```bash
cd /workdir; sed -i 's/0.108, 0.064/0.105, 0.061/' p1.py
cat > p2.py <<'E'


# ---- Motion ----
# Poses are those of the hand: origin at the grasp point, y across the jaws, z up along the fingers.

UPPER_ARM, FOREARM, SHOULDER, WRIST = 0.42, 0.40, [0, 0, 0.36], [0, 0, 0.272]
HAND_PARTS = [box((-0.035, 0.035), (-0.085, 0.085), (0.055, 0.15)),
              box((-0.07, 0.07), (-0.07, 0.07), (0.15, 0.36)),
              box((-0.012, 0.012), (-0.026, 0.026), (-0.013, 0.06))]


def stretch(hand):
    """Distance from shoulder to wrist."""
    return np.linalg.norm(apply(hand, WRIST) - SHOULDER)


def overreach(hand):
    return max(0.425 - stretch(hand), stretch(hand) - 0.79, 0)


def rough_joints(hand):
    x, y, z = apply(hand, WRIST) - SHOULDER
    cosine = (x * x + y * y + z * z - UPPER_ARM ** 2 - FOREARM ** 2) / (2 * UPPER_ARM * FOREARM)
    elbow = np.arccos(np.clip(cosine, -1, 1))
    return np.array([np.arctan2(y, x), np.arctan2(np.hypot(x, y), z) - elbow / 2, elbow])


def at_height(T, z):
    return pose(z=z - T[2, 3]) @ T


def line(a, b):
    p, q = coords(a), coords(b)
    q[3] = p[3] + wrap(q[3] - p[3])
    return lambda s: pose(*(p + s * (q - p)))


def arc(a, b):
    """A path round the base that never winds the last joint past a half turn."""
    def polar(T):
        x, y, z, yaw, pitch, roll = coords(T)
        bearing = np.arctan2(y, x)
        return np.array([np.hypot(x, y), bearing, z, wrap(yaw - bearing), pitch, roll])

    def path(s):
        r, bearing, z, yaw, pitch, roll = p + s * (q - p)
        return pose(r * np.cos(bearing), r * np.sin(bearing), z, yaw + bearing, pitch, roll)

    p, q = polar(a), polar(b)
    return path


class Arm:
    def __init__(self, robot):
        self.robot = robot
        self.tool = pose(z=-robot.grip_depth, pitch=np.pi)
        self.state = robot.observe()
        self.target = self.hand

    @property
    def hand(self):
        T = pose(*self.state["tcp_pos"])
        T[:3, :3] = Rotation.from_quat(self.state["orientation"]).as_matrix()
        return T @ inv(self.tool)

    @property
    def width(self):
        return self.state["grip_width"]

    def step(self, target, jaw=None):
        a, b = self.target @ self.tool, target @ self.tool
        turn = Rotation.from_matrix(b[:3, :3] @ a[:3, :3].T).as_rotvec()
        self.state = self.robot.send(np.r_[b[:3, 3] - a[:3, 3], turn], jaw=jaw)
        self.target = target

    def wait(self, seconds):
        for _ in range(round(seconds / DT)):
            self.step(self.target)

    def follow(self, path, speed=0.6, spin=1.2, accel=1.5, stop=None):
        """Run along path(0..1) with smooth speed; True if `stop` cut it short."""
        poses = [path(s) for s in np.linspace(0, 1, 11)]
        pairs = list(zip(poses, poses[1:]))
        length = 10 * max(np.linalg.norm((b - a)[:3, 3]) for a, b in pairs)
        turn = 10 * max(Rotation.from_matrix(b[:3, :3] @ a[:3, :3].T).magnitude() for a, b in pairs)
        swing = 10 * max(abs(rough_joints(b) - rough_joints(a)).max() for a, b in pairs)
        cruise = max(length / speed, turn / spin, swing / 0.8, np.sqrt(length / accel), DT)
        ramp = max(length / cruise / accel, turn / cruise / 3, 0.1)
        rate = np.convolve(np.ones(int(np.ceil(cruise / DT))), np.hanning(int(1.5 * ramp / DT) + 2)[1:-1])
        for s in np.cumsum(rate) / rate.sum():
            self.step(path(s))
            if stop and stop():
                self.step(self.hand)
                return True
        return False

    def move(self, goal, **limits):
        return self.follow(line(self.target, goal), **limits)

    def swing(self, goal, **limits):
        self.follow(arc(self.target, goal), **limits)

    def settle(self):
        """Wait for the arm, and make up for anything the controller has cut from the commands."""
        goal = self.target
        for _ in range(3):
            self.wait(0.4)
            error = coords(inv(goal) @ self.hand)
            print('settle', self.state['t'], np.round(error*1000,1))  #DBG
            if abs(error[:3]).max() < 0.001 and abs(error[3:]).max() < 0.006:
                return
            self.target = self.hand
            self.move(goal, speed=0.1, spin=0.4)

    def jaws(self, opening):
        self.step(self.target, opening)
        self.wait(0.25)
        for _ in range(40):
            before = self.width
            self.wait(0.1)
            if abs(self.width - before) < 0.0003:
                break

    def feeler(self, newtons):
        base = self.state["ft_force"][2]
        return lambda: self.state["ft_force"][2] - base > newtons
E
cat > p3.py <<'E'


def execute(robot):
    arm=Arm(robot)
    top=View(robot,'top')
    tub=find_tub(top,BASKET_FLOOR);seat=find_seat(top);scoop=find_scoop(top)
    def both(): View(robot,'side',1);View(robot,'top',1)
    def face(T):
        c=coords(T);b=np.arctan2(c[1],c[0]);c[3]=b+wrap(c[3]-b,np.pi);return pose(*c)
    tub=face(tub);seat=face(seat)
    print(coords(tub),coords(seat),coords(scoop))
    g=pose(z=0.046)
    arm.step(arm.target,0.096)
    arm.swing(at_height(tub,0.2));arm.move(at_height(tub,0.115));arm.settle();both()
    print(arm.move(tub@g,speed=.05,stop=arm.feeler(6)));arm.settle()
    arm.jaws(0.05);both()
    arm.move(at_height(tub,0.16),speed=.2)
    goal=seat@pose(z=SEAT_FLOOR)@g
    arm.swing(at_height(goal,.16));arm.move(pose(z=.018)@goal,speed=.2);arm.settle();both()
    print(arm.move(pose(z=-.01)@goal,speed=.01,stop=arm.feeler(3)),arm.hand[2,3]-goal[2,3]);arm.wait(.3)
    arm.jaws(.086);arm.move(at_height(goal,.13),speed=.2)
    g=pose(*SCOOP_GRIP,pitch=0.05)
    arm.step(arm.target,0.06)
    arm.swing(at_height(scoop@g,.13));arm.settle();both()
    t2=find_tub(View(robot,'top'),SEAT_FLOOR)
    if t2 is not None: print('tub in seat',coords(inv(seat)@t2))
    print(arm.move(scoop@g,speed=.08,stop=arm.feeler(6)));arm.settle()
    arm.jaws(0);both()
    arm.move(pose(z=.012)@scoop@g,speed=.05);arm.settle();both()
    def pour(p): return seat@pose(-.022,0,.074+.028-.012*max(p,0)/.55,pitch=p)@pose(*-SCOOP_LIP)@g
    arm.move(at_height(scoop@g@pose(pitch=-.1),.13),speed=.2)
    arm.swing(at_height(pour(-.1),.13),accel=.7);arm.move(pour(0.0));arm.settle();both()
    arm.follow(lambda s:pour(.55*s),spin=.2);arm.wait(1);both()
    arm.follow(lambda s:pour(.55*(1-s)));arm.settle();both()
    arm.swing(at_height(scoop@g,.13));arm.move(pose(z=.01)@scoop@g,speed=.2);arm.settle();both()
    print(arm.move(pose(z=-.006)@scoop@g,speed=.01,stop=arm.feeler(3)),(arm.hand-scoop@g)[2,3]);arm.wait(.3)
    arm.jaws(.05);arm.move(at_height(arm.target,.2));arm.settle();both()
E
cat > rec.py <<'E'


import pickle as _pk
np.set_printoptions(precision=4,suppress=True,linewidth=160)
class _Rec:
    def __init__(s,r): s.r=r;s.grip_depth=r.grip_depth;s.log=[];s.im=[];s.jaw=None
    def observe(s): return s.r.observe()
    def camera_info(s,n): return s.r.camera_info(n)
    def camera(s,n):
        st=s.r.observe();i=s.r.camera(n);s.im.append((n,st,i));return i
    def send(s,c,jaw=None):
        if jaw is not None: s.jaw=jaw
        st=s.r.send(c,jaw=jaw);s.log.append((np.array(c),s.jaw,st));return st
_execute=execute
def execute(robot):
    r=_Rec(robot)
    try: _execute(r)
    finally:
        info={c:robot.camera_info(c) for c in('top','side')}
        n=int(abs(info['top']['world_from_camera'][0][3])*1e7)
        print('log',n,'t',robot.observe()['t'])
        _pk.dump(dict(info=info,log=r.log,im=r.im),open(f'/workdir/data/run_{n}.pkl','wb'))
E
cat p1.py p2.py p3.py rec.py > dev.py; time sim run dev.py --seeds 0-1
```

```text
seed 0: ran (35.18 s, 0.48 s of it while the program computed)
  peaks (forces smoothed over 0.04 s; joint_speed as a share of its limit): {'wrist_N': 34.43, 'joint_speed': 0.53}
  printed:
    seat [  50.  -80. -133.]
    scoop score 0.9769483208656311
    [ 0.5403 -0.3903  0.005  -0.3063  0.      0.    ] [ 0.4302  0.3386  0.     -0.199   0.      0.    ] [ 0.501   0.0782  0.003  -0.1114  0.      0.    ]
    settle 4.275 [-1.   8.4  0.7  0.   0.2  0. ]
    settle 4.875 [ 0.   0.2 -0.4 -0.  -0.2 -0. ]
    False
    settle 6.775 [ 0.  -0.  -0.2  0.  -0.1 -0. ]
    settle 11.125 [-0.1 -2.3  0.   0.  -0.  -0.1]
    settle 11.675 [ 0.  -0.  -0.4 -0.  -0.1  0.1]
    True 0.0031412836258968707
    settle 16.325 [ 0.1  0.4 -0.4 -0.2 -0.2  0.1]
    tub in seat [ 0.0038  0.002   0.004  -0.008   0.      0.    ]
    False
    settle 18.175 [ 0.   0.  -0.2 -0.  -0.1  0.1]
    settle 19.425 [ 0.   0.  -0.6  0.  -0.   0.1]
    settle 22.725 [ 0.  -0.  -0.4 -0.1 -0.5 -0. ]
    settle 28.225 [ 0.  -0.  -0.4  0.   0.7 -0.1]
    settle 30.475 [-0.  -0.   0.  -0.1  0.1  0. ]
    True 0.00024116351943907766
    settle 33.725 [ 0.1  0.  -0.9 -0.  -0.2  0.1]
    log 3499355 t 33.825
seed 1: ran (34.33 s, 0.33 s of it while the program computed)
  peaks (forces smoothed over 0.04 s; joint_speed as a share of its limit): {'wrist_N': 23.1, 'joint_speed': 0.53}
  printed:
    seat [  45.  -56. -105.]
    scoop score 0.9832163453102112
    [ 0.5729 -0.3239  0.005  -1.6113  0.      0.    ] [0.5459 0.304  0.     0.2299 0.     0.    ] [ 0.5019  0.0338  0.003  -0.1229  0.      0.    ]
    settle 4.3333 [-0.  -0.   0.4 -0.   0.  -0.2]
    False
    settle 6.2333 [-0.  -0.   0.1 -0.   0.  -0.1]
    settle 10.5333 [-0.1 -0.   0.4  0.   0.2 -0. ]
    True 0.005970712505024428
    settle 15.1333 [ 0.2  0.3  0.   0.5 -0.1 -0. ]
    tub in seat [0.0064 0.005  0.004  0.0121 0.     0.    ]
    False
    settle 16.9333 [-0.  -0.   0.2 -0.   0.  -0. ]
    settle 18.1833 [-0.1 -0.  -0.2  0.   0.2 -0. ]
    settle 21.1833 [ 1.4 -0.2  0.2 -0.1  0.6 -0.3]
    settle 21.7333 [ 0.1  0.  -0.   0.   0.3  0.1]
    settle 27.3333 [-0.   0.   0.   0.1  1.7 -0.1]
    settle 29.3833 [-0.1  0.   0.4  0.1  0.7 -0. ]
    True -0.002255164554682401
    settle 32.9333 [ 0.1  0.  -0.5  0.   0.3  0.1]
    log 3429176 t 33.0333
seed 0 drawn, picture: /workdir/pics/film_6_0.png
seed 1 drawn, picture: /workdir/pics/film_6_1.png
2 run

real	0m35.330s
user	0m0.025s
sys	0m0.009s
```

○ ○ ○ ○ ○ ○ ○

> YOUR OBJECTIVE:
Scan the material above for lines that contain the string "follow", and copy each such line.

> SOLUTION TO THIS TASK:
    def follow(self, path, speed=0.6, spin=1.2, accel=1.5, stop=None):
        return self.follow(line(self.target, goal), **limits)
        self.follow(arc(self.target, goal), **limits)
    arm.follow(lambda s:pour(.55*s),spin=.2);arm.wait(1);both()
    arm.follow(lambda s:pour(.55*(1-s)));arm.settle();both()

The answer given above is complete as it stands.